The thesis I wrote is available in the `docs` folder, along with an extract from the thesis showing how each individual ray is treated.

The code is written in IDL, and has been tested using IDL 8.5. To run it, load IDL and change to the directory containing the code and then run something like the following:

```
result = RUN_RTM(0, 0, 0)
```

This will produce results with the default parameterisation with *no* cloud in the sky. To include the pre-defined cloud, change the values of `0, 0, 0` to `x, y, 1` where `x` and `y` are the location of the centre of the cloud on the grid.

If you're interested in a model that can do this sort of thing *properly* then investigate the Discrete Anisotropic Radiative Transfer model (DART) - see http://www.cesbio.ups-tlse.fr/us/dart.html.

---

## Python version

The IDL code has been ported to Python with NumPy/Numba for significantly better performance.
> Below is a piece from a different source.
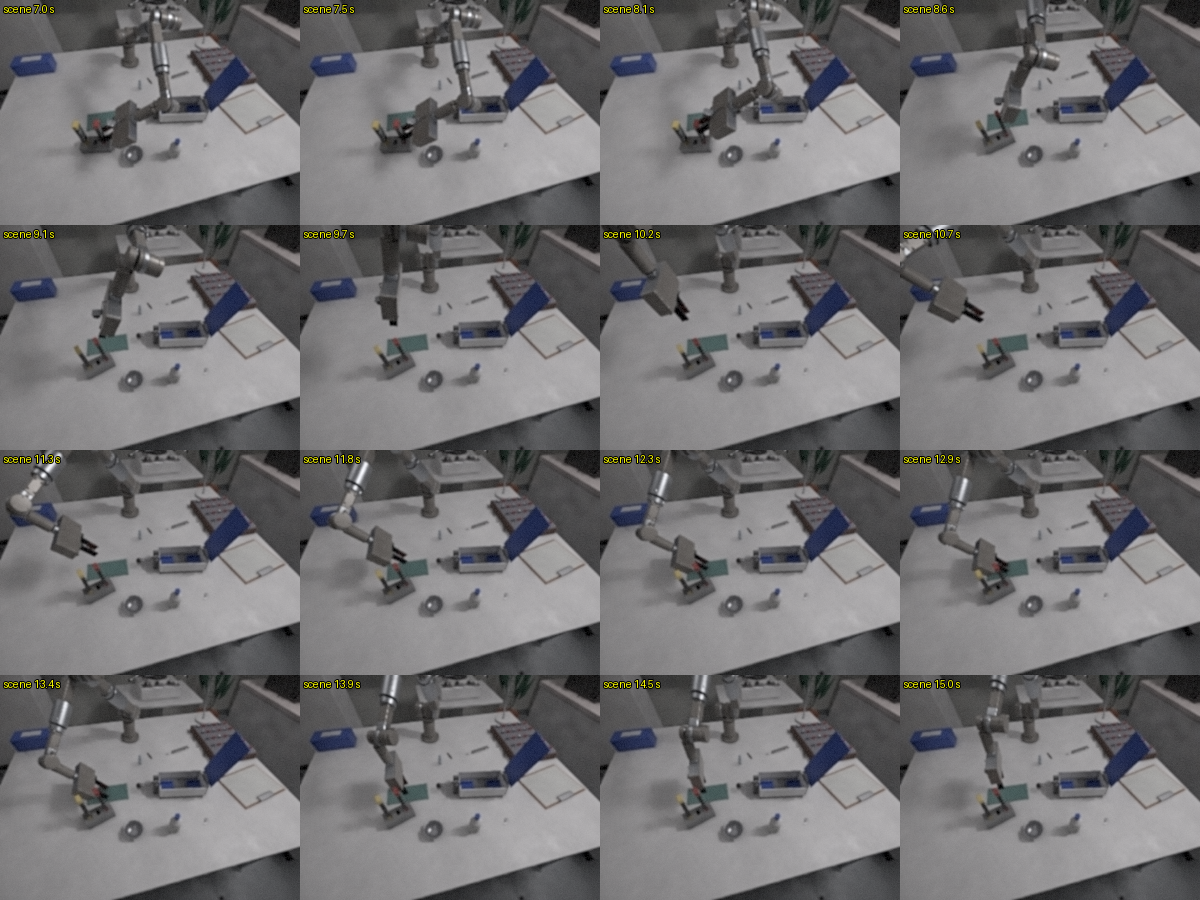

See `demo.ipynb` for an interactive walkthrough.

### Installation

```bash
pip install numba numpy scipy matplotlib jupyter
```

### Running

**Command line:**

```bash
# Default run (no cloud)
python run_rtm.py

# With cloud centred at grid position (10, 10)
python run_rtm.py --cloud 10 10

# Show a plot after the run
python run_rtm.py --plot

# More iterations for a smoother spectrum
python run_rtm.py --iterations 50000 --plot
```

**Python API:**

```python
from run_rtm import run_rtm

result = run_rtm(n_iterations=50000, day_of_year=172, lat=51.5, lon=-0.1)

result['wavelengths'] # 122 band centres, 0.3–4.0 μm
result['vertical'] # irradiance arriving vertically (W m⁻² μm⁻¹)
result['left'] # arriving from the left
result['right'] # arriving from the right
result['total_hits'] # total sensor hits across all wavelengths
```

### File structure

| File | Purpose |
|---|---|
| `run_rtm.py` | Main simulation function + CLI entry point |
| `rtm_core.py` | Numba-JIT ray tracer (the hot loop) |
| `rtm_constants.py` | Spectral data arrays and helper functions |
| `demo.ipynb` | Jupyter notebook demo |

### Performance

The Numba JIT compiler runs on the first call (~10 s), then uses a disk cache for all subsequent calls (~1 s overhead). The simulation parallelises over iterations using all available CPU cores.

| Iterations | Sensor hits | Time |
|---:|---:|---:|
| 1,000 | ~230 | 0.1 s |
| 5,000 | ~1,000 | 0.5 s |
| 10,000 | ~1,900 | 1.4 s |
| 50,000 | ~12,000 | 5 s |
| 100,000 | ~21,000 | 10 s |
| 500,000 | ~105,000 | 53 s |

The hit rate is ~0.2% per iteration — rays must scatter to reach the sensor. More iterations give a smoother spectrum.